Dem Betrachter wird viel zugemutet. Matthias Werke lassen sich nicht genießen wie ein Schluck Cognac. Sie fordern heraus zum schöpferischen Nachvollzug, zum Sehen in der Art des Hörens, was nach Dusapin bedeutet: „den Weg wiederzuerkennen“ statt „das Zuhören durch Konventionen der Erinnerung (zu ) ersetzen“.

Natürlich spielen solche Konventionen eine Rolle; aber sich auf sie zu verlassen, bedeutet das Werk zu verlassen. Und dann bleibt man, der man war, statt die Chance zu nutzen, „ein Anderer zu werden“ (Dusapin).

Das gelingt nur, wenn man es dem künstlerischen Schaffen gleich tut, nämlich „Paradoxe zu erfinden“ (Dusapin):
„ ... die eigenen Verfahren nicht zu respektieren, andere zu erfinden, dann erneut das Gegenteil davon zu tun, anzufangen und noch einmal andersherum anzufangen, die Regeln zu verraten, seine subjektiven Entscheidungen willkürlich zu ändern, sie mit einer gegensätzlichen Behauptung zu blockieren, mit einem Schlag darauf zu verzichten, wieder eine andere zu wählen, zu zweifeln, von neuem zu beginnen und so fort. Schöpferisch tätig sein heißt, die grundsätzlichen Konflikte und Paradoxa des Lebendigen zu akzeptieren und sich, wenn man so will, zu ihrem Spiegel zu machen, vermittelt über das Begehren, das seinerseits konflikthaft und paradox ist.
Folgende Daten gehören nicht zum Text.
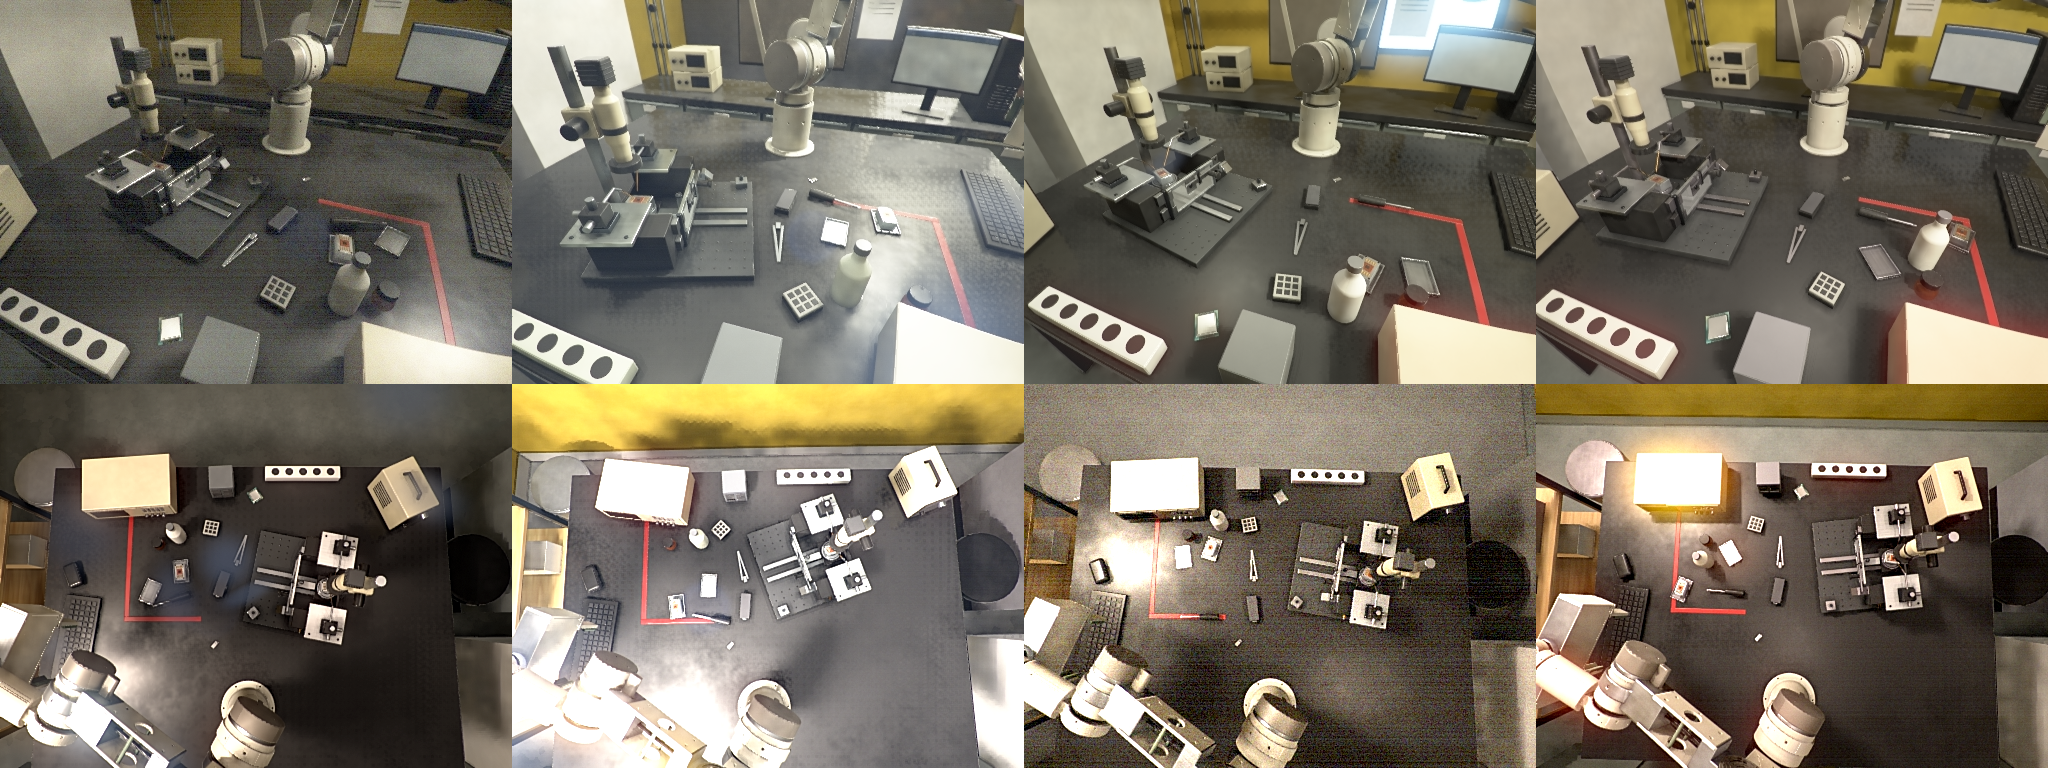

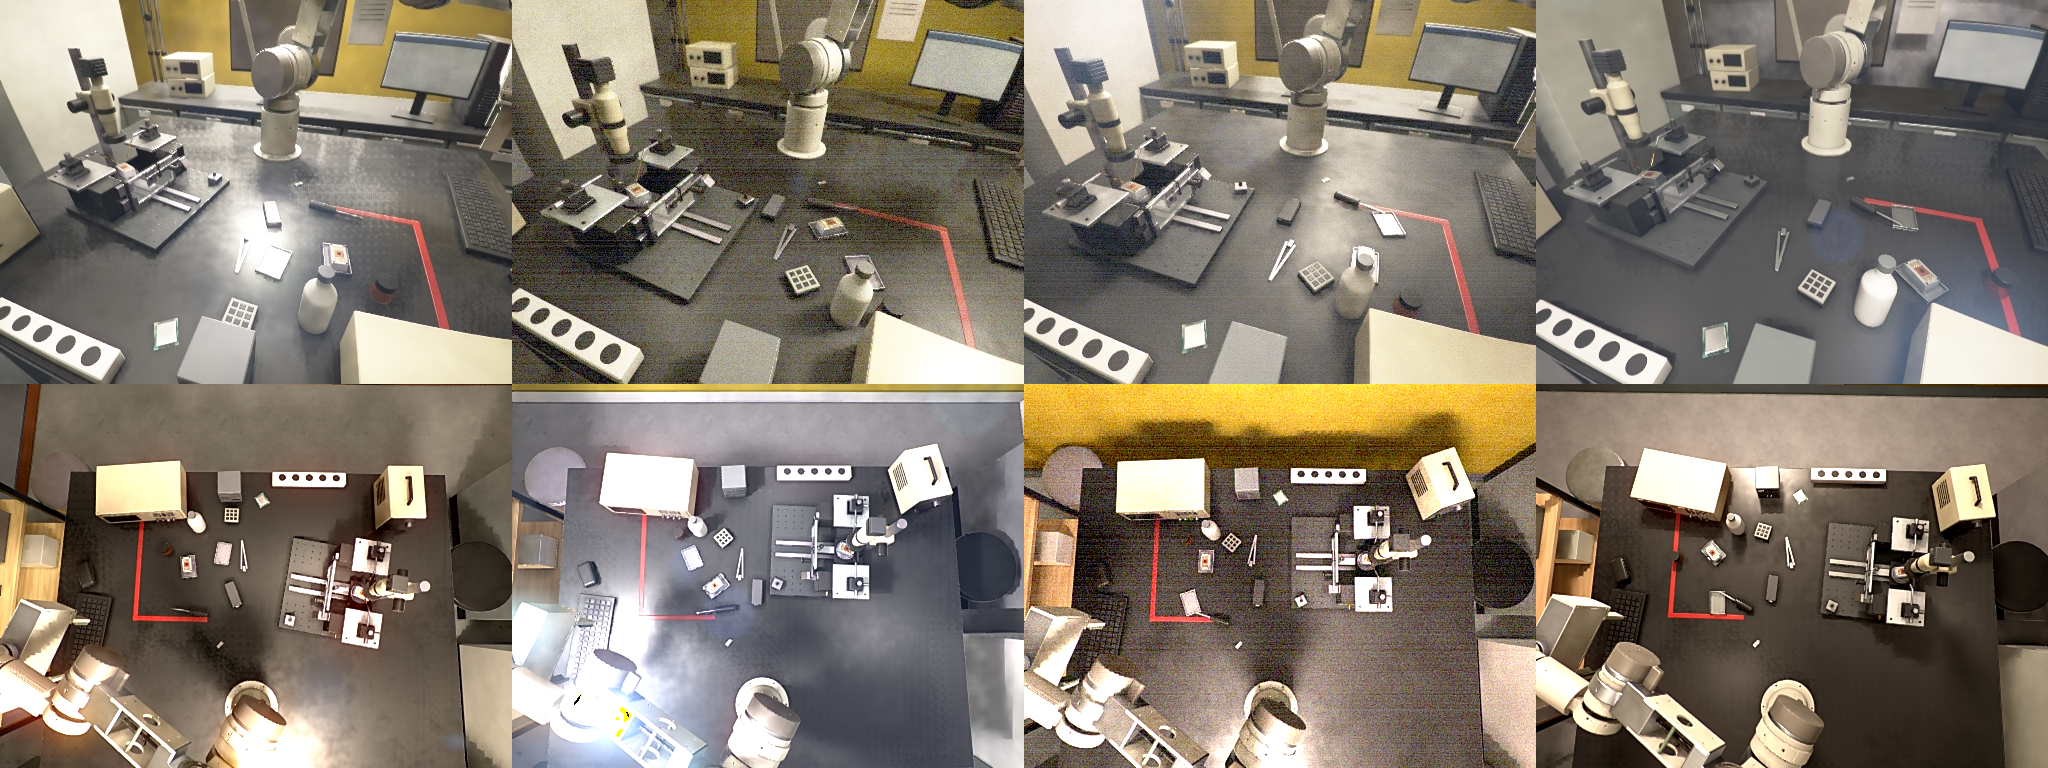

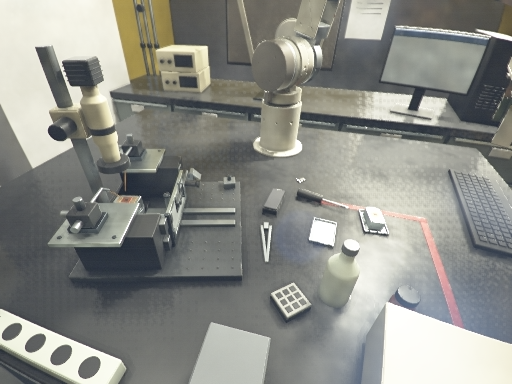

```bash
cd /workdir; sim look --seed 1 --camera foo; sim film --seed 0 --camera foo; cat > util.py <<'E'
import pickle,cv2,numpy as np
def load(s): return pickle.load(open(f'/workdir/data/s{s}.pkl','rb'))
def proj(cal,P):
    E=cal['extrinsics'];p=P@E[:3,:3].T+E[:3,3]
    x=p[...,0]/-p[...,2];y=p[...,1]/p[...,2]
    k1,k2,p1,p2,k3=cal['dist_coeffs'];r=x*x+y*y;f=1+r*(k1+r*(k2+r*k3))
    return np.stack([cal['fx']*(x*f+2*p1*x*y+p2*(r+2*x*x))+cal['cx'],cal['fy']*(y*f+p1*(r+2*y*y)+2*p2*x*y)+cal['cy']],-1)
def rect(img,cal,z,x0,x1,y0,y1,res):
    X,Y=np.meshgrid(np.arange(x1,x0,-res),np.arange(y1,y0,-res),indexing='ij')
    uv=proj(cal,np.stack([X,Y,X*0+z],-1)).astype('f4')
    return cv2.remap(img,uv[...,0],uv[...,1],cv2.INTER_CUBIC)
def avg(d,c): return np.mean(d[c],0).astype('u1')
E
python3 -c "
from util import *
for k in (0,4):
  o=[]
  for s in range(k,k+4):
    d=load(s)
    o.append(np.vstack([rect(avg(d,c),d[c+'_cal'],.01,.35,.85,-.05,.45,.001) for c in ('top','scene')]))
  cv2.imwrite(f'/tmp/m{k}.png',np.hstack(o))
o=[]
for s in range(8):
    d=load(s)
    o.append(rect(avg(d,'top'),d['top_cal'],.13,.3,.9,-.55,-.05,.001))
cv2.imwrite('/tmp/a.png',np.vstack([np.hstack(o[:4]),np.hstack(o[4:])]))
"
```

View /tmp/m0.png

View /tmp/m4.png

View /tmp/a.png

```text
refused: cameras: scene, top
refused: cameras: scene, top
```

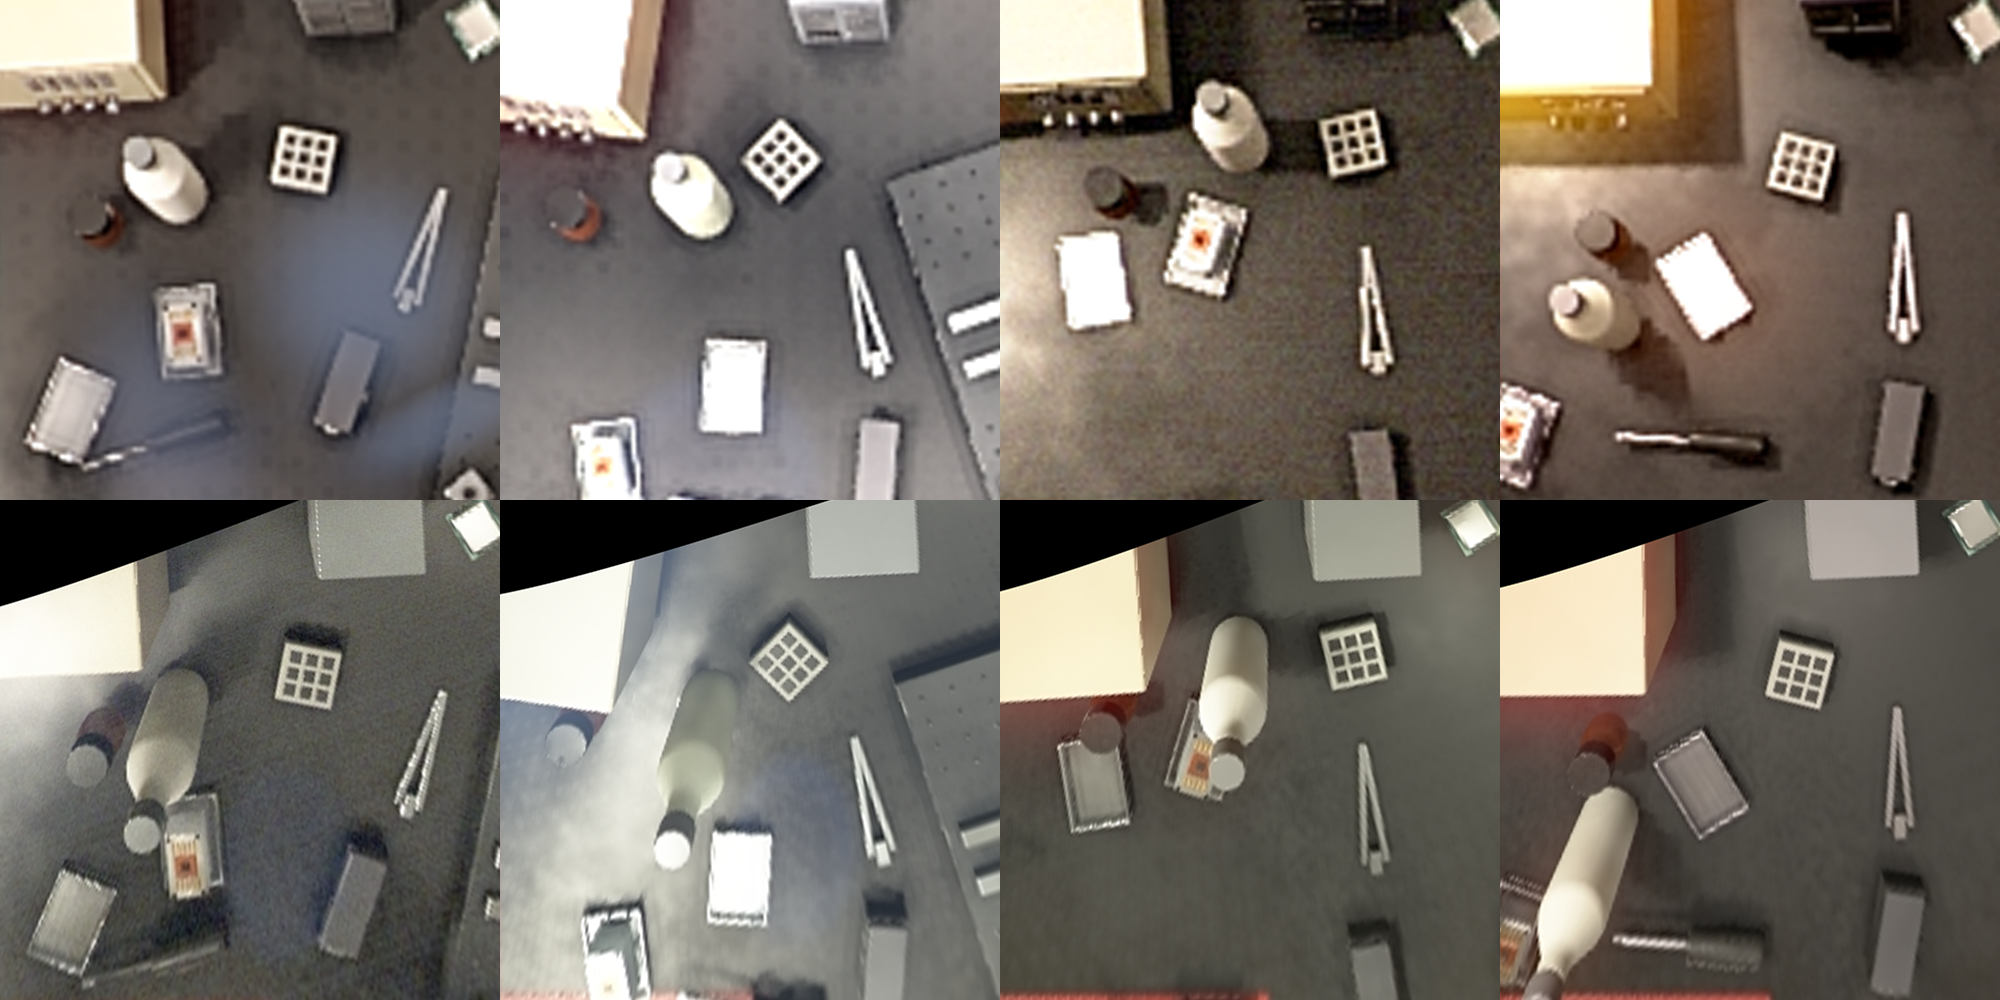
Schöpferisch tätig sein, das heißt trennen und anschließend wieder vereinen, streichen und dasselbe wieder neu schreiben, verdichten und anschließend dehnen, immer wieder zögern, unablässig neu aufbrechen, immer weitermachen.“

Matthias Kunkler hätte sicherlich weitergemacht, weitergelebt, wenn ihm nicht das größte Paradox widerfahren wäre, der Tod.

Wir aber, die Betrachter, können sein Werk weiterleben lassen, indem wir mit ihm weiter leben.